His stance is at odds with that held by most countries, which consider the West Bank occupied territory because it was captured by Israel from Jordan during the Arab-Israeli War of 1967.
But in embracing the Israeli far right and its positions on domestic and Middle Eastern affairs, Mr. DeSantis was obliquely praising the policies of the Trump administration. While never mentioning Mr. Trump by name, Mr. DeSantis tried to differentiate himself from his rival by noting that he had pushed the administration to move the U.S. embassy to Jerusalem from Tel Aviv, months before Mr. Trump decided to do so.
Mr. DeSantis also hailed the deals between Israel and the Persian Gulf states brokered by Mr. Trump, known as the Abraham Accords, and said that he supported efforts to secure a new one between Israel and Saudi Arabia.
“It would be petty of the governor to not acknowledge that accomplishment,” Mr. Cuccinelli said, “and he is not petty.”

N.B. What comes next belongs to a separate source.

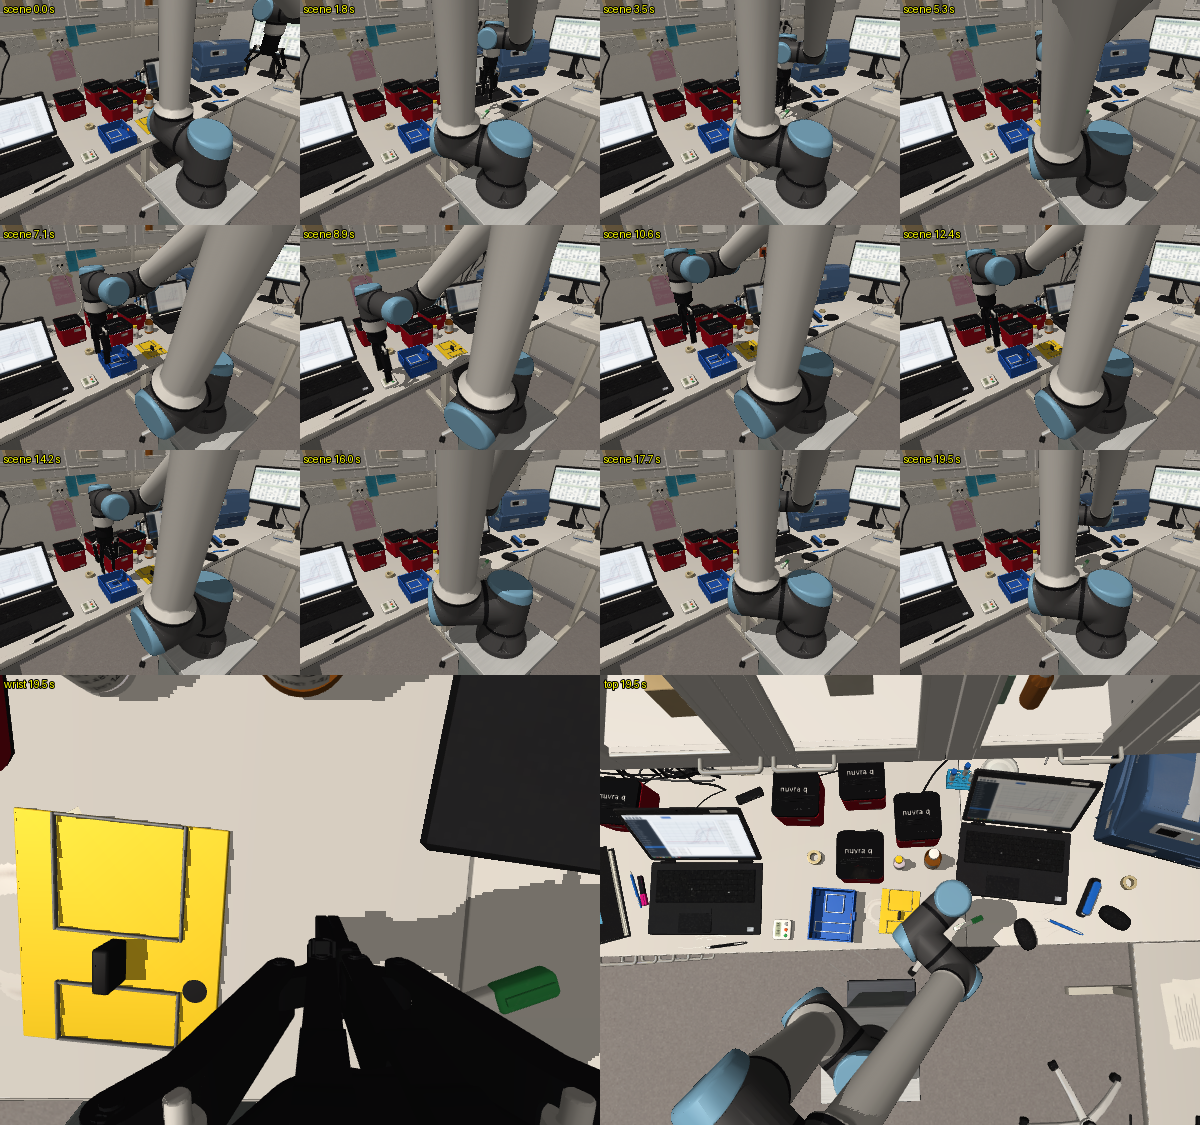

The governor’s performance in Israel could shore up his standing with conservative evangelical Christians, the most stalwart supporters of the Israeli right, as well as with wavering Republican donors. Miriam Adelson, a Republican megadonor who was part of the proceedings on Thursday in Jerusalem, has been a strong supporter of Mr. Trump, but since the death of her husband, the casino magnate Sheldon Adelson, she has pulled back her giving to Republican candidates.
But in a world where nothing dies on the internet, said David Jolly, a former Republican House member from Florida who left his party in disgust during the Trump era, the most lasting image of Mr. DeSantis’s trip might be the goofy face he made in Tokyo when asked about polls showing him well behind Mr. Trump. His answer — “I’m not a candidate, so we’ll see, if and when that changes” — will be forgotten but his odd expression might not be.
“When confronted on the world stage, you saw him physically react and flail,” Mr. Jolly said. “Those memes are going to live on for a long time.”
Motoko Rich contributed reporting from Tokyo, and Choe Sang-Hun from Seoul.